Землерой опустил глаза. Вздохнув, он подвинулся к Анне ближе, и тонкий зелёный лист свалился к нему на ладонь.
– Эй, Анна, – прошептал он, – не надо о таком думать. Никогда ты меня не перерастёшь, и никогда я о тебе не забуду. Мне с тобой всё это время было весело, хоть и злился я на тебя часто… и я уже не понимаю, как вообще мог раньше жить без тебя.
– Вот-вот! – всхлипнула Анна. – А я стану старая и умру… и ты останешься один!
– Никогда я один не останусь, – убеждённо отрезал Землерой, – я буду о тебе помнить.

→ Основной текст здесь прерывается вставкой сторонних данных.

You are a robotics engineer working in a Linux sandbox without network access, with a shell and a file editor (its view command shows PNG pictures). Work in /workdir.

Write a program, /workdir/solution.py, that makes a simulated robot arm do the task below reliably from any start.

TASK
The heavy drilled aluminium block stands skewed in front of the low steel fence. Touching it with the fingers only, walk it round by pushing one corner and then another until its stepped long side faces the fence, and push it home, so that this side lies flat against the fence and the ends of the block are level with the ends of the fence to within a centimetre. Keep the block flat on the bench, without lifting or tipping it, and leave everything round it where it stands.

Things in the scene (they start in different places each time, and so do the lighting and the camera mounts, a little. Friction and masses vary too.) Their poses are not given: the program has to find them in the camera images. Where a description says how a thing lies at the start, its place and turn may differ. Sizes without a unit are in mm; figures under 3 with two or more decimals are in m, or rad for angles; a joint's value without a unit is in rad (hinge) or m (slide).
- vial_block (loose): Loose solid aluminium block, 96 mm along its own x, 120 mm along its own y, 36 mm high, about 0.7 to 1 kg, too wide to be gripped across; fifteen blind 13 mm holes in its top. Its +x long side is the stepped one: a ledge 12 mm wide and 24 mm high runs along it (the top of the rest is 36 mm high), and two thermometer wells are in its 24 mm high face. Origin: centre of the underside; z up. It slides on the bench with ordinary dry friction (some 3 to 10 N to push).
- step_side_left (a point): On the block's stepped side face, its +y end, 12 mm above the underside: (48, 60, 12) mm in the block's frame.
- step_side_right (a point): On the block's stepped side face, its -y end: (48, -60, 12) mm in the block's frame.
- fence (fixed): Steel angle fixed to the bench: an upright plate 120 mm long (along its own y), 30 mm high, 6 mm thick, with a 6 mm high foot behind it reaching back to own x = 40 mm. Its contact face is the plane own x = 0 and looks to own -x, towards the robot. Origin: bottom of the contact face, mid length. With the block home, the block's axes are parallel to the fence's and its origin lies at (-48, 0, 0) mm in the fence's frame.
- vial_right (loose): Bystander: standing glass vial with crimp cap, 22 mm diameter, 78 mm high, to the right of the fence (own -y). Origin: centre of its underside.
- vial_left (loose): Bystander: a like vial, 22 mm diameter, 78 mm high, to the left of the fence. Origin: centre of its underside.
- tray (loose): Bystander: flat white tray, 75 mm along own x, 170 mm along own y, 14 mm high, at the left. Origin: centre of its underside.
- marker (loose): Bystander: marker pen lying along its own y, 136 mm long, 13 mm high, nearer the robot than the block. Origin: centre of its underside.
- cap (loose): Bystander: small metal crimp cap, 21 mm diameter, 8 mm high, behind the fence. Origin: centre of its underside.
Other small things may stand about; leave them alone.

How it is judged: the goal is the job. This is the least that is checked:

– С воспоминанием в прятки не поиграешь, – пробурчала Анна. – И со старухой тоже.
– Со старухой мы можем вместе смотреть, как растут молодые крольчата, – пожал плечами Землерой, – мы можем поить корни дерева, чтобы они росли крепкими и сильными, можем подкармливать мальков… и просто смотреть в небо и думать и болтать о всяком…
Анна медленно повернулась к нему. На глазах у неё всё ещё поблескивали слёзы. Землерой сосредоточенно вертел в пальцах полупрозрачный тонкий листок.
– Есть много всего, что мы можем делать вместе, Анна, – сказал он. – И ты не умрёшь так рано, как думаешь. Ты как считаешь, почему люди вообще пытались с духами сдружиться? Многие на это шли потому, что знали: дух тому, кто для него ценен, может продлить его век. Конечно, ты всё равно умрёшь, но… но мы хотя бы сможем побыть вместе немножечко дольше. И если мы расстанемся… надеюсь, мы всё равно будем вместе там, куда попадём после смерти.
Анна непонимающе покрутила головой.
– Но разве духи не… вечны?
– Ты забыла? – улыбнулся Землерой. – Я не совсем-то и дух. Я тоже когда-нибудь умру. И, если это возможно, Анна, то я хотел бы умереть одновременно с тобой, чтобы никогда в жизни не расставаться. Если честно, я… я и сам не могу пока представить, как мне существовать дальше после того, как ты меня оставишь. И я… пока я не хочу об этом думать.
– Но когда же тогда думать-то? – прошептала Анна.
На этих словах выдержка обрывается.